Cuando el cabezudo Quiganza tuvo a bien darse por satisfecho, el malicioso Sungo inició un baile del corte de nuestros tangos cubanos, con el que se mezclaban gritos feroces en los que creí notar la alegría salvaje de los cantos de triunfo. Después siguió un cuadro de natación en el que muchos cayeron en falta, pues había que poner el cuerpo horizontal, sostenerse sobre una sola pierna, como las grullas, y mover la otra pierna y los brazos como cuando se nada. Veintiséis uagangas quedaron excluidos en esta suerte y tuvieron que abandonar el local; de donde yo deduje que acaso estas ceremonias equivaldrían a nuestros complicados procedimientos electorales y servirían para aquilatar el mérito de los candidatos y excluir a los que no fuesen dignos de tomar parte en las deliberaciones.

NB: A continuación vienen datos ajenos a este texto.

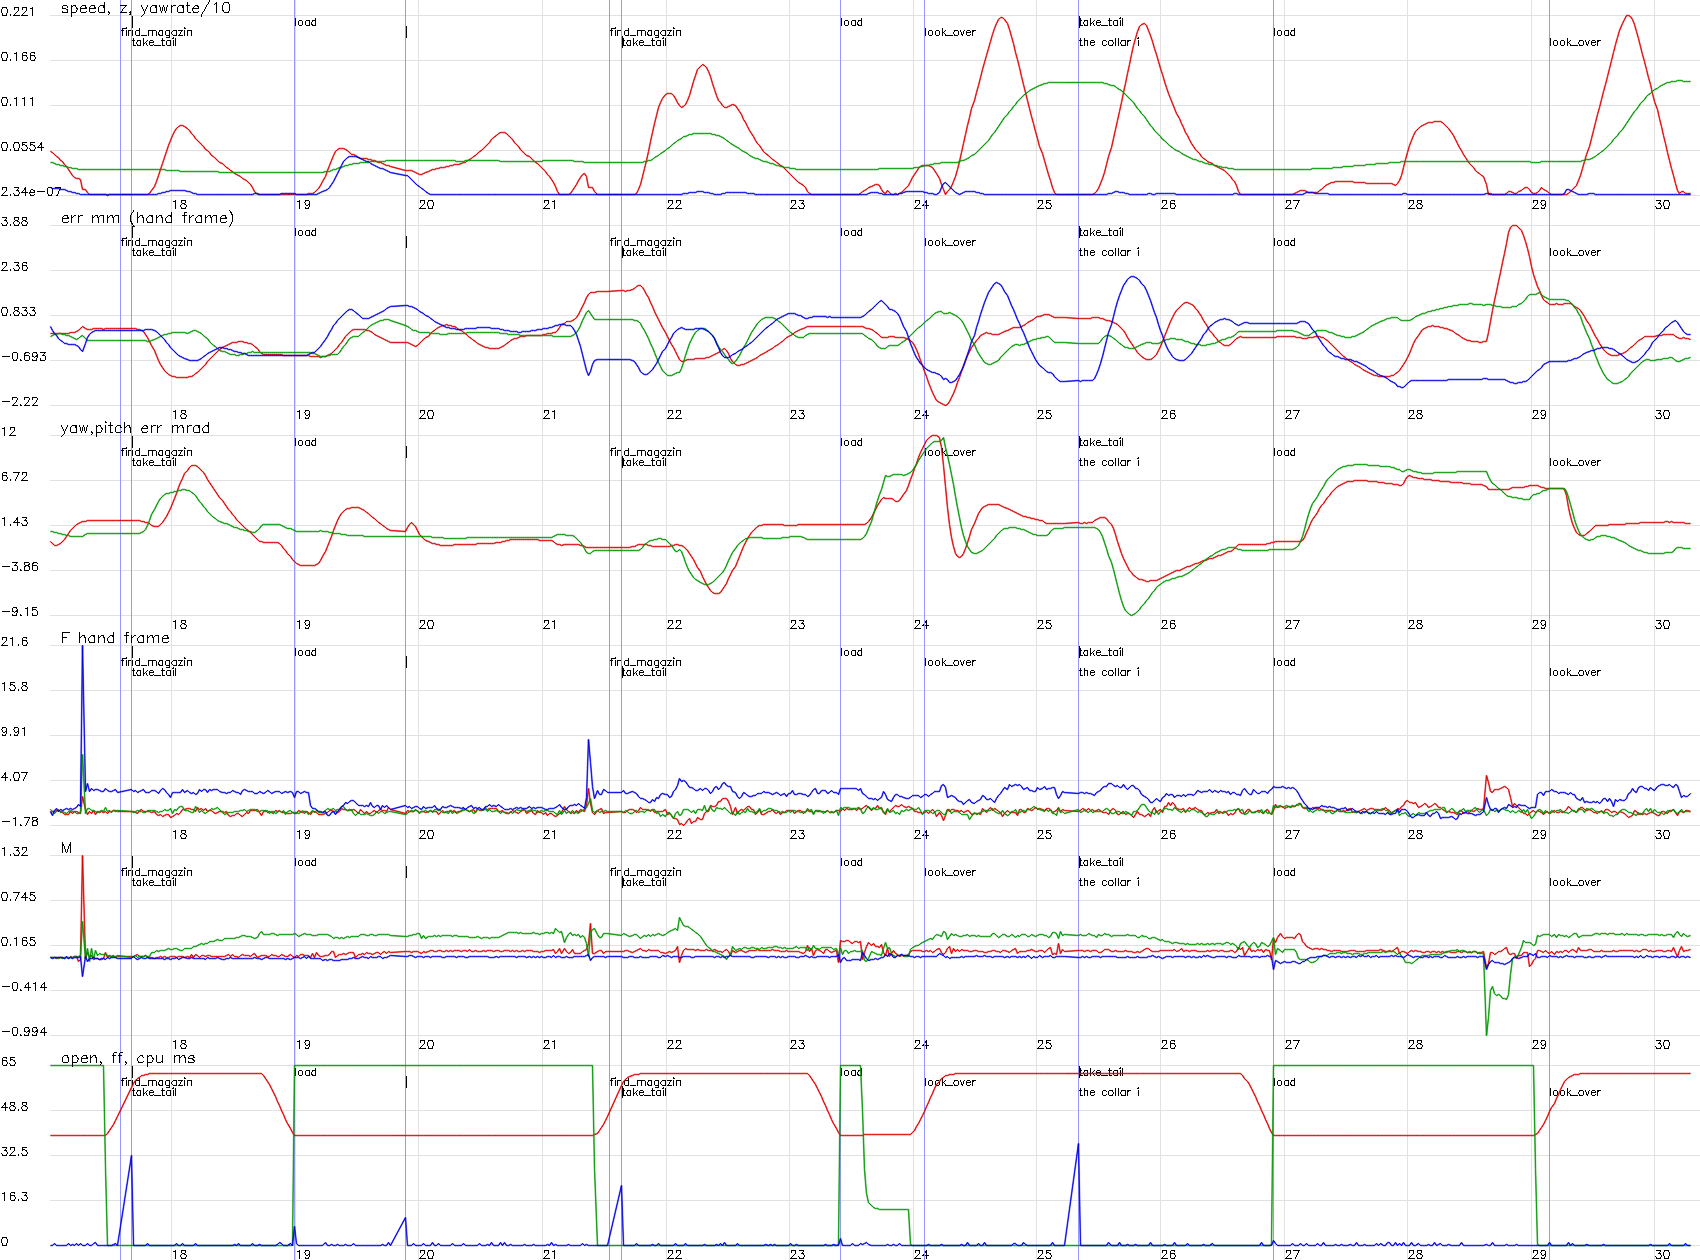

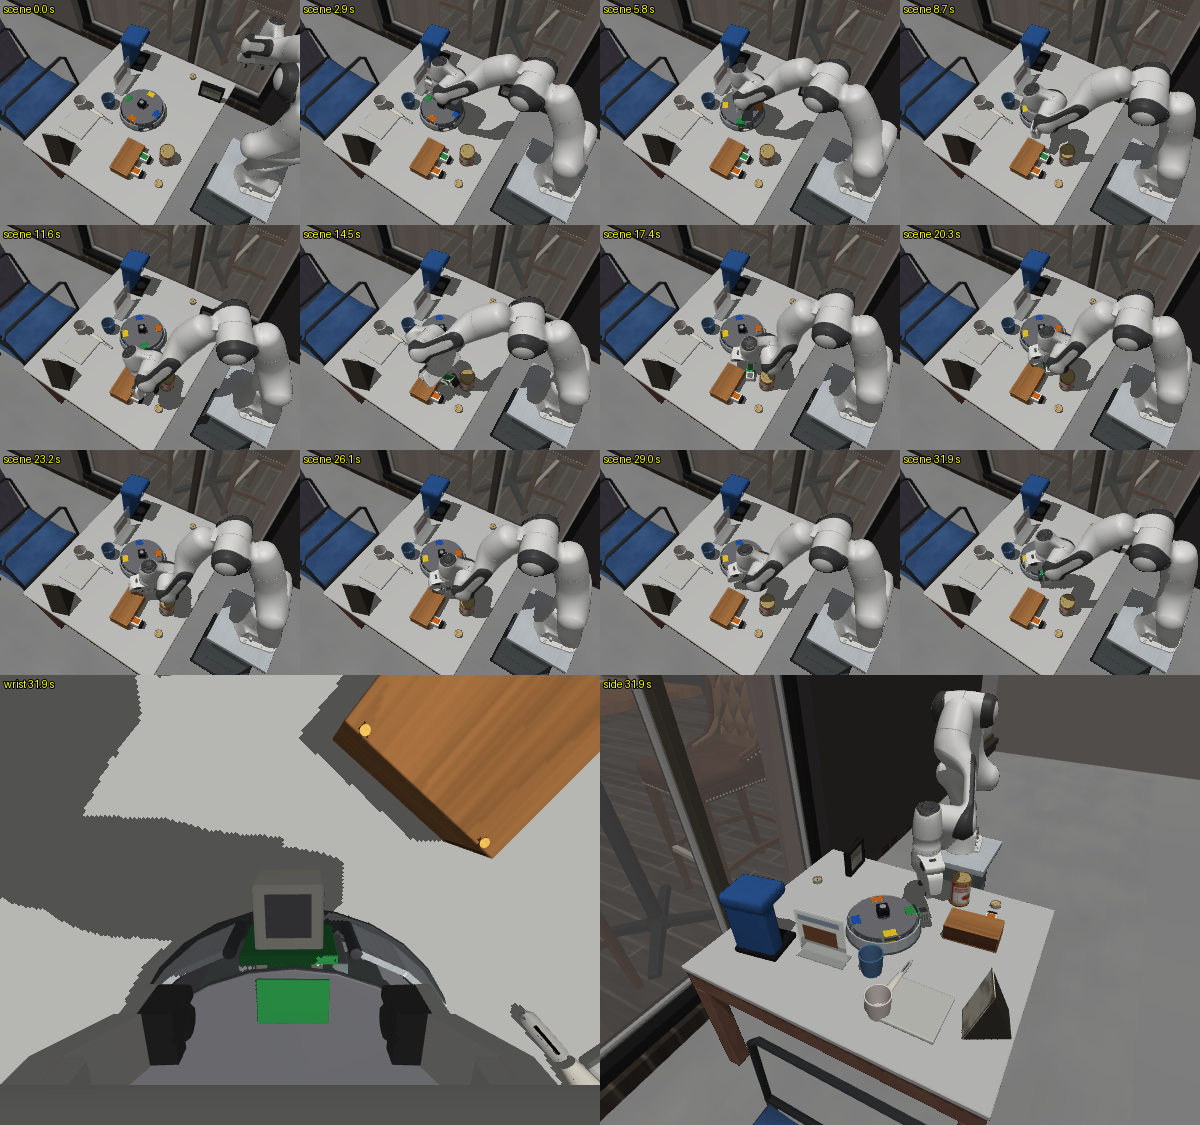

Ello fue que, cuando sólo quedaron los que habían imitado con exactitud los ejercicios, danzas, gestos y gritos de alguno de los tres directores, todos se levantaron, y confundidos en un solo grupo se dirigieron hacia la puerta principal, dando saltos y con los brazos extendidos y las manos colgantes a la manera de los osos. Así fueron hasta la plaza, mientras Quiganza, el príncipe y yo, nos, quedábamos en el dintel presenciando el nuevo espectáculo.

Todos los ciudadanos en masa habían acudido frente al palacio, y cuando salieron de él los uagangas, la danza se generalizó. Era maravilla ver cómo un gesto, un salto, una zapateta, un chillido, corrían de cara en cara, de cuerpo en cuerpo, de boca en boca, de tal suerte que, siendo miles los danzantes que allí estaban, parecían sólo tres, Mato, Menu y Sungo, cuyas figuras se reflejaran en mágica combinación de impalpables espejos y se multiplicaran de una manera prodigiosa.

Jamás en mis viajes por Europa, en los que siempre procuré profundizar cuanto mis alcances me permitían sobre el carácter y las costumbres, las virtudes y los vicios de la sociedad, había yo presenciado nada comparable a esta diversión. Y no estaría de más que la presenciaran muchos censores de mala voluntad, que todo lo que no es europeo lo encuentran detestable y que afirman con error patente que en Europa están los únicos centros de producción del «servum pecus», tan útil para la vida ordenada y próspera de las naciones.

La fiesta se prolongó hasta la puesta del sol; pero antes el cabezudo Quiganza, al que seguimos el príncipe y yo y una pequeña escolta, se dirigió a su palacio, en cuyos umbrales obtuve permiso para retirarme a descansar. El príncipe, que se me había mostrado muy solícito, me acompañó hasta mi morada, que estaba muy cerca de la del rey.